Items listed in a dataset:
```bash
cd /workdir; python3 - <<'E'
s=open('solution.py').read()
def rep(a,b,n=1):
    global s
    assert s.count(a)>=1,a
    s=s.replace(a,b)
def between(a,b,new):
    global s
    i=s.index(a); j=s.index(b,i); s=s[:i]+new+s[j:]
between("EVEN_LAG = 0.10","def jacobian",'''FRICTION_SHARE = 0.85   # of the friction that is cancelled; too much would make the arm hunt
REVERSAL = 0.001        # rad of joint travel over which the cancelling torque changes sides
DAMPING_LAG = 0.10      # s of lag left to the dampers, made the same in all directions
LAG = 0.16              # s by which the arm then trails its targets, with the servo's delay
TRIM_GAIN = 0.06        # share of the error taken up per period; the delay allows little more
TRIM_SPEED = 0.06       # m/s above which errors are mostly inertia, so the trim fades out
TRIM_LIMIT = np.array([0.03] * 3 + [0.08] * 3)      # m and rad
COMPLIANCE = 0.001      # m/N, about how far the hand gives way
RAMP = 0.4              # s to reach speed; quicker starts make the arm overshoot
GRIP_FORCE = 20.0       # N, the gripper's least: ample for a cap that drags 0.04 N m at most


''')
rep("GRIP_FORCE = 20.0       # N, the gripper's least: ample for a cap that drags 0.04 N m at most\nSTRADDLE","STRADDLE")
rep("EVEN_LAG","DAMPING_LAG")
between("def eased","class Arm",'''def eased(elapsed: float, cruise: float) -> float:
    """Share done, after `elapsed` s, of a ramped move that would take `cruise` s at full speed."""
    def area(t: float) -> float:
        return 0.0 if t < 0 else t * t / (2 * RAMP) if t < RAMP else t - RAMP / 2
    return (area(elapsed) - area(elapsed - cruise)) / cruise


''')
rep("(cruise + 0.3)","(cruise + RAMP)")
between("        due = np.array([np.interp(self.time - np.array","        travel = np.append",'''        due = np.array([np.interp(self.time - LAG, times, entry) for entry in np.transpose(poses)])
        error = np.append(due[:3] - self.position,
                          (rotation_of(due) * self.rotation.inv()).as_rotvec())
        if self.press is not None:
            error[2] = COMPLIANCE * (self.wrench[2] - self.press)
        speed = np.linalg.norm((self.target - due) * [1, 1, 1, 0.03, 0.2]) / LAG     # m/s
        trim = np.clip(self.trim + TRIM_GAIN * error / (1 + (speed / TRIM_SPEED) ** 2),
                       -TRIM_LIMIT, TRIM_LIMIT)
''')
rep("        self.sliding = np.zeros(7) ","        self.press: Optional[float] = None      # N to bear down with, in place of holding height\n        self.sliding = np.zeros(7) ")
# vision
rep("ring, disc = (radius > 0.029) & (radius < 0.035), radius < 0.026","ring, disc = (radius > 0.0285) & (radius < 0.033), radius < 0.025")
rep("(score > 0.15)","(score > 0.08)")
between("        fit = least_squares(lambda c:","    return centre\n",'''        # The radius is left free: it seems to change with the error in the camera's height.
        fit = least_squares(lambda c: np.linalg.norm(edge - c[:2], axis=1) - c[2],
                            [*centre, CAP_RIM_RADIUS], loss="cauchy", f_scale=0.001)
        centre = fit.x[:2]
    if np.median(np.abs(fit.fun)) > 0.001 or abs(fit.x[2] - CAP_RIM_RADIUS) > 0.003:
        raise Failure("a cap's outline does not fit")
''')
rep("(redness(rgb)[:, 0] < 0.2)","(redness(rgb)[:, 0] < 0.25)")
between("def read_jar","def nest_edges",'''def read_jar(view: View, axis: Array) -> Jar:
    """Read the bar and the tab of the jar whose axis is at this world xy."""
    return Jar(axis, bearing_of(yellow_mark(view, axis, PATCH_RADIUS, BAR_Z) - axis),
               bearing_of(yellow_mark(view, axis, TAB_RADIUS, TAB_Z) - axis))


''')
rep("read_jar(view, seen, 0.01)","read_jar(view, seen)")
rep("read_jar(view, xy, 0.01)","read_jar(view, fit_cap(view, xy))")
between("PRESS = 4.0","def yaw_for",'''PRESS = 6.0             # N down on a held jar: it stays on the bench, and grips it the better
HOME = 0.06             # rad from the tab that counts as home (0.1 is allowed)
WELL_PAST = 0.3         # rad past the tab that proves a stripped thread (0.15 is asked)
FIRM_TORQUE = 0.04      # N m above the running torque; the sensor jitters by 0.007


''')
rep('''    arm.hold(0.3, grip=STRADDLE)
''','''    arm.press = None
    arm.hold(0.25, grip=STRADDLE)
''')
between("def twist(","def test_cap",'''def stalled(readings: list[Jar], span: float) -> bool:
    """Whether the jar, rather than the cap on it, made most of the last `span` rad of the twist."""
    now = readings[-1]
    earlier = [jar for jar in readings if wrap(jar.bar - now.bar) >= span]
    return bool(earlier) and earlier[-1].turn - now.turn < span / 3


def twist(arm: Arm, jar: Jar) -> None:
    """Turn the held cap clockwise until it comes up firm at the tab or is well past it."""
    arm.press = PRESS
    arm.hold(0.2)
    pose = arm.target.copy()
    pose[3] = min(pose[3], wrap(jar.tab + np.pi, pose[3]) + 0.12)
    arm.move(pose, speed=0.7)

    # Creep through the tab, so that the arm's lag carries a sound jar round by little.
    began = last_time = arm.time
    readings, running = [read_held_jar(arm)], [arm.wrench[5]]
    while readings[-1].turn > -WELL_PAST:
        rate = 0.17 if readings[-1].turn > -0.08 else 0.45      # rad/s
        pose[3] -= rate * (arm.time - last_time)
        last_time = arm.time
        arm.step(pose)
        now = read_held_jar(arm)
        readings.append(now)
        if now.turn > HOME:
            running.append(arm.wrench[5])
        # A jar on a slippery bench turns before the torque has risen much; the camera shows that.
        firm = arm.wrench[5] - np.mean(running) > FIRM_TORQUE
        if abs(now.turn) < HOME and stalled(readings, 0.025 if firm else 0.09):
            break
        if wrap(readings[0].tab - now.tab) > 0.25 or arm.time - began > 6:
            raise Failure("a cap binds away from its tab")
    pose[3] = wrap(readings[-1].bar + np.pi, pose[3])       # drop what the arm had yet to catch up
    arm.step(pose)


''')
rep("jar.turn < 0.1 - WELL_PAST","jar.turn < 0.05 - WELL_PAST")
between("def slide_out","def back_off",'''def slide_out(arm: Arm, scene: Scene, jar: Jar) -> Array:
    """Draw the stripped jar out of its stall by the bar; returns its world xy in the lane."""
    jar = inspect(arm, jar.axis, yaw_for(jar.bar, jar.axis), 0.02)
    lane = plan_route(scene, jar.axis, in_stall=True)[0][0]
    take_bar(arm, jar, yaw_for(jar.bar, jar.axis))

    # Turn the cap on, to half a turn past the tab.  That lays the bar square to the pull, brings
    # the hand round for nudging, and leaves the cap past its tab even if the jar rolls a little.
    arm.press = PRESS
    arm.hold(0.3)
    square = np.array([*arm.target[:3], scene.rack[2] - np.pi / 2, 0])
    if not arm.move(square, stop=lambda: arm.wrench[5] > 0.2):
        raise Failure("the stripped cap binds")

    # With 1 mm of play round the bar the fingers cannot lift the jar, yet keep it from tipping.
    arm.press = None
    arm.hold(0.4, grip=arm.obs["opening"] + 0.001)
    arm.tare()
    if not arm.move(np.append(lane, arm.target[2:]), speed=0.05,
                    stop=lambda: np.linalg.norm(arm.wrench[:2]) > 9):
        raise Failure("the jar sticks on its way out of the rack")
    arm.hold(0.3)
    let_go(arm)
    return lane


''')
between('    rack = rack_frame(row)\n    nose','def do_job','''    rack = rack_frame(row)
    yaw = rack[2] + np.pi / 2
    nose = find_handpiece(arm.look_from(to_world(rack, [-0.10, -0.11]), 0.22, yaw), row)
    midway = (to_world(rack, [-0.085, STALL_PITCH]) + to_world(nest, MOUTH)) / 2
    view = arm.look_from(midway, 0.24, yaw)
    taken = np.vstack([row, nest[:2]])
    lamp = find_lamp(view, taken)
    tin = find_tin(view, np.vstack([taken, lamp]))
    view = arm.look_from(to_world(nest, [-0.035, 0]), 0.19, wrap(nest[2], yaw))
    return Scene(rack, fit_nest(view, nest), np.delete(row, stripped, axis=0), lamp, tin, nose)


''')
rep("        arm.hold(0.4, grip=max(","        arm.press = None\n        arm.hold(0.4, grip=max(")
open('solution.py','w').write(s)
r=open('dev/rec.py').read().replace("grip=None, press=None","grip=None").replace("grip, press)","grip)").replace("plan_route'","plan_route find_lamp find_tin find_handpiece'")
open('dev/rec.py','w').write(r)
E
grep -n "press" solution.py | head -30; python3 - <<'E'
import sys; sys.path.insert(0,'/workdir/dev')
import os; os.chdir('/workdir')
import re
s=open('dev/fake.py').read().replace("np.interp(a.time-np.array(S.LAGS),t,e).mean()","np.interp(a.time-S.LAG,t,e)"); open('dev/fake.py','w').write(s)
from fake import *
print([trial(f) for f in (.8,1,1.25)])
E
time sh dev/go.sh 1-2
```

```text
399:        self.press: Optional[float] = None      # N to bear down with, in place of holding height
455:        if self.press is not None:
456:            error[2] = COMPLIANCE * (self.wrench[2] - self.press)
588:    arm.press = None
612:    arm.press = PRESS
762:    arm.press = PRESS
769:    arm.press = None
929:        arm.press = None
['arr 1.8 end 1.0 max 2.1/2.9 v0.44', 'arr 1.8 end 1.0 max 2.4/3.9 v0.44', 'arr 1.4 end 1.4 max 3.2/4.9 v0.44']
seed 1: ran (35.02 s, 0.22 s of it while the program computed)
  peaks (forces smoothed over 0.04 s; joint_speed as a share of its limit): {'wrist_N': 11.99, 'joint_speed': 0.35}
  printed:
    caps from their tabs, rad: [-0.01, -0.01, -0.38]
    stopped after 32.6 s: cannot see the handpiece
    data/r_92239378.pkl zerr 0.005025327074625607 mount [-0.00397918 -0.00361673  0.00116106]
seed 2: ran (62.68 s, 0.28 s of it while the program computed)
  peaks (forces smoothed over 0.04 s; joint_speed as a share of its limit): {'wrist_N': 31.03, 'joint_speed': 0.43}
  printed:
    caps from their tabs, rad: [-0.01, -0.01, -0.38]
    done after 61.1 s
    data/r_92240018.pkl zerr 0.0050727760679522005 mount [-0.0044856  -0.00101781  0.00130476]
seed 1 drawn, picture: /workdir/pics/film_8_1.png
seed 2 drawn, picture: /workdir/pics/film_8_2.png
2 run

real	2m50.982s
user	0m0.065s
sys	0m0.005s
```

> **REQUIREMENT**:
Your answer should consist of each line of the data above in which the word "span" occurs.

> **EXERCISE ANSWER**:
between("def twist(","def test_cap",'''def stalled(readings: list[Jar], span: float) -> bool:
    """Whether the jar, rather than the cap on it, made most of the last `span` rad of the twist."""
    earlier = [jar for jar in readings if wrap(jar.bar - now.bar) >= span]
    return bool(earlier) and earlier[-1].turn - now.turn < span / 3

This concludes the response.